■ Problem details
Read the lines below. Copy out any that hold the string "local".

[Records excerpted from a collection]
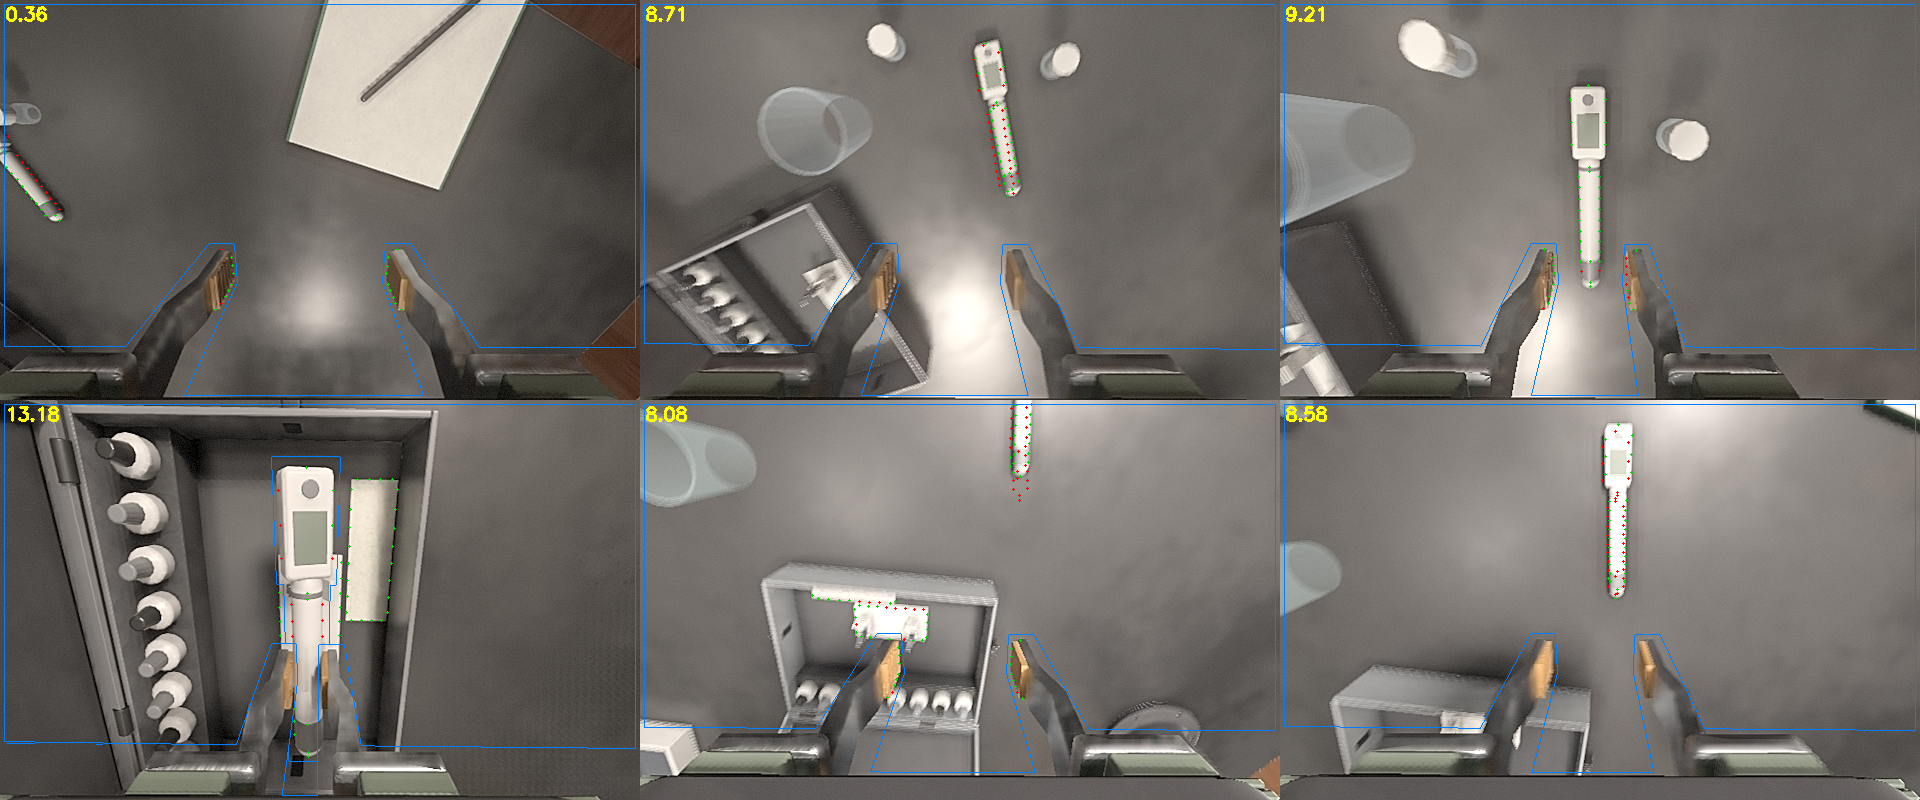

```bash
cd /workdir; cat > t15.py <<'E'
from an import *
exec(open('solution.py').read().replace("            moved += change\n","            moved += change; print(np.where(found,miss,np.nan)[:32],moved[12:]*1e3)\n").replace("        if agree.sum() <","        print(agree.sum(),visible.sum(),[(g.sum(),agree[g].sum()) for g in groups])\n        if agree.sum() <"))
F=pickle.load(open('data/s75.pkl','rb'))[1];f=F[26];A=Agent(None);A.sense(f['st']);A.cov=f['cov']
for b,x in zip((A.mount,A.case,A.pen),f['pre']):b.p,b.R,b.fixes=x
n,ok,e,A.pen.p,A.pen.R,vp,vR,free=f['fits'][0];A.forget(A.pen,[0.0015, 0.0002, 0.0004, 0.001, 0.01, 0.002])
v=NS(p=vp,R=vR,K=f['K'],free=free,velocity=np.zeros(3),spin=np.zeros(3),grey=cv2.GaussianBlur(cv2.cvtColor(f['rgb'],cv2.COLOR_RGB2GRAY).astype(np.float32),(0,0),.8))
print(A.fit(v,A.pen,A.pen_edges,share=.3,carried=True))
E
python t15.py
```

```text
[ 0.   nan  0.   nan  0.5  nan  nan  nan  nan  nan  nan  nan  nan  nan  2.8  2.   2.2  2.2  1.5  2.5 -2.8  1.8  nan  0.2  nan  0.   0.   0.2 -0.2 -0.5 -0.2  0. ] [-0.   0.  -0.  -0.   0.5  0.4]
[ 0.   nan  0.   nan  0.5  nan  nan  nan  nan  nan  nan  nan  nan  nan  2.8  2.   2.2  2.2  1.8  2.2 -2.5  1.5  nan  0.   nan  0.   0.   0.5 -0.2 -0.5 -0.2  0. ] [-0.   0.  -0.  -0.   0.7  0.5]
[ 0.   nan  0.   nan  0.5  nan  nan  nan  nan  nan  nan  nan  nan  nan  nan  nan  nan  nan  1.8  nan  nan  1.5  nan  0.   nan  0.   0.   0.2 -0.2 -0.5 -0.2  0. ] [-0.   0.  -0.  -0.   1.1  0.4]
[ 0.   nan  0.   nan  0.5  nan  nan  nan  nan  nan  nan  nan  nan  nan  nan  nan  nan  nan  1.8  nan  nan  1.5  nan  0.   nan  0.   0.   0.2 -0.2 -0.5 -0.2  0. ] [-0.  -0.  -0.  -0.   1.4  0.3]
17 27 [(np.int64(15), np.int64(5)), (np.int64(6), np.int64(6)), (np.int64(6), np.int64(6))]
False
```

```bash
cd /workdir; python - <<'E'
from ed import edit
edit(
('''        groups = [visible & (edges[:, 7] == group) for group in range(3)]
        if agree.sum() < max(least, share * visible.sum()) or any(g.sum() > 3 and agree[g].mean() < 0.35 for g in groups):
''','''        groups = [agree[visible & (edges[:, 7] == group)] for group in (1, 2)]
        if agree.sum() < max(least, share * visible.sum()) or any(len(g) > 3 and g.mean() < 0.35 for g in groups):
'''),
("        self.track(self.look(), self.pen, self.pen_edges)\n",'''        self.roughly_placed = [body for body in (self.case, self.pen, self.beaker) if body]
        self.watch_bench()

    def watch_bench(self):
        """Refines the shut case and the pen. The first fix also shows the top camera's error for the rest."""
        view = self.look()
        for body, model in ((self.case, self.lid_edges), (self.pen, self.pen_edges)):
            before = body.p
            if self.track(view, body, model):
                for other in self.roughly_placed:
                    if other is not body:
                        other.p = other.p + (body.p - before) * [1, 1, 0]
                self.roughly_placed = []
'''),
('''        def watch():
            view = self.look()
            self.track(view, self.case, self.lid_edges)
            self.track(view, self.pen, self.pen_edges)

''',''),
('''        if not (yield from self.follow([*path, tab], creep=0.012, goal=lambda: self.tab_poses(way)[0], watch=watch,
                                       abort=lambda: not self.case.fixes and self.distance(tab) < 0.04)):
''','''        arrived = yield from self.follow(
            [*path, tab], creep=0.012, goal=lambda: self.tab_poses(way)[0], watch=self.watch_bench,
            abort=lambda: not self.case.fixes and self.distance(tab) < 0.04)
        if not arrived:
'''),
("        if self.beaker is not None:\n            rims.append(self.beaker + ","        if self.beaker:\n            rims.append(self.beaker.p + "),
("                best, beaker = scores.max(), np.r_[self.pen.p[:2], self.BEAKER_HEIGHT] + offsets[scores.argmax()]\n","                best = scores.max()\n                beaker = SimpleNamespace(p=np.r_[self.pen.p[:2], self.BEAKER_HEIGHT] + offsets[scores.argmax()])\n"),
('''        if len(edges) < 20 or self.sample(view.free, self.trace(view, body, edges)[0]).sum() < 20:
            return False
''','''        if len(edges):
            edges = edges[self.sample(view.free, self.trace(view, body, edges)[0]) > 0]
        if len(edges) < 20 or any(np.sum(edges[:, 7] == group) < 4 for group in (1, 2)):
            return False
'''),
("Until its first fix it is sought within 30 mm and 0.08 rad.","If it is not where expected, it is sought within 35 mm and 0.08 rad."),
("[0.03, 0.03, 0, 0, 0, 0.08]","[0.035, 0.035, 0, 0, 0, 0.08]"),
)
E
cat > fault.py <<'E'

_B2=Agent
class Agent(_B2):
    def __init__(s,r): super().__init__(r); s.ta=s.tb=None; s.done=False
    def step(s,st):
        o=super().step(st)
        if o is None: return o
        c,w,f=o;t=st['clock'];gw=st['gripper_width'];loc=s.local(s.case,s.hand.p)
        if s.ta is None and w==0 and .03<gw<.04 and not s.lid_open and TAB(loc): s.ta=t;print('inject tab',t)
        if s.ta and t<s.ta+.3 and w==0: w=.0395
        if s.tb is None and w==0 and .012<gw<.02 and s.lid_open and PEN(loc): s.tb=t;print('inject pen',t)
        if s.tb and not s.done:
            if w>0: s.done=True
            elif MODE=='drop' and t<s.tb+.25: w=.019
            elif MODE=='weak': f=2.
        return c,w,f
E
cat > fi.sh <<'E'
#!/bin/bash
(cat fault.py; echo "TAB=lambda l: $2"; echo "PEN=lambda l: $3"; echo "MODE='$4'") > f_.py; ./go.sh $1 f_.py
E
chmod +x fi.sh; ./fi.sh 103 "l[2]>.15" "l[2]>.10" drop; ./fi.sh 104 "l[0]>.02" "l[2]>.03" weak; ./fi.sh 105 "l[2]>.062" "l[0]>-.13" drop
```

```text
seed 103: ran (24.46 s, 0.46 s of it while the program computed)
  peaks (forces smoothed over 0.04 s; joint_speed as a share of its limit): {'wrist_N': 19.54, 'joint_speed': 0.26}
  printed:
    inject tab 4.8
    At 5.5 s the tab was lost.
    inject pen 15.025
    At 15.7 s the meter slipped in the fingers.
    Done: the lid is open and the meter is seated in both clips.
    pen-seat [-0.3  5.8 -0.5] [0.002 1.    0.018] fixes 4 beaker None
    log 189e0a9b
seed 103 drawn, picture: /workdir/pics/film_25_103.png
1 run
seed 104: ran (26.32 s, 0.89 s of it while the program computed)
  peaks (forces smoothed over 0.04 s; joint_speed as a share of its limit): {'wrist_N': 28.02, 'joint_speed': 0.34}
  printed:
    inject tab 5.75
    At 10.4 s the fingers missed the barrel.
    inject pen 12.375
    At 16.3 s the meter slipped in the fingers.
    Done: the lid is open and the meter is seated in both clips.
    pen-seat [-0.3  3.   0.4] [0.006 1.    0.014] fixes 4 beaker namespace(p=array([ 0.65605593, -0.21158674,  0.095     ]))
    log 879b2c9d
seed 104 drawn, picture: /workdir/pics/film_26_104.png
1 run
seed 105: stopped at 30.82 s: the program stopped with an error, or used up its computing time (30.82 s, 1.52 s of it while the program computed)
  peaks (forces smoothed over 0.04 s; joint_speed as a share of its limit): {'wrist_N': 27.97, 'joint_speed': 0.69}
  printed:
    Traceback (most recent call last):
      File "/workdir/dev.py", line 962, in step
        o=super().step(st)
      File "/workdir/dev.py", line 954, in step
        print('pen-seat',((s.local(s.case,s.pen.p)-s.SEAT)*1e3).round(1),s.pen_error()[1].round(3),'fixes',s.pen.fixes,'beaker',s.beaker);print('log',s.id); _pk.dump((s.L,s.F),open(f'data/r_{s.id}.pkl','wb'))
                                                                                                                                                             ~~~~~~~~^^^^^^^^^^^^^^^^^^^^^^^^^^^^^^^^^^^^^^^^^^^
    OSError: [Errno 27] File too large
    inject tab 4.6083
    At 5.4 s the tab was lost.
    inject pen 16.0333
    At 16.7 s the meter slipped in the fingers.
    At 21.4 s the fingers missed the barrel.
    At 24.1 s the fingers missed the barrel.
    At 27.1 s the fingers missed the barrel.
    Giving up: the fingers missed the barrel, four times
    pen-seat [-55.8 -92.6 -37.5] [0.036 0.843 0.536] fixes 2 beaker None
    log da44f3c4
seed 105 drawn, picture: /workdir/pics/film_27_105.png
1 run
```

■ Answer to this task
        c,w,f=o;t=st['clock'];gw=st['gripper_width'];loc=s.local(s.case,s.hand.p)
        print('pen-seat',((s.local(s.case,s.pen.p)-s.SEAT)*1e3).round(1),s.pen_error()[1].round(3),'fixes',s.pen.fixes,'beaker',s.beaker);print('log',s.id); _pk.dump((s.L,s.F),open(f'data/r_{s.id}.pkl','wb'))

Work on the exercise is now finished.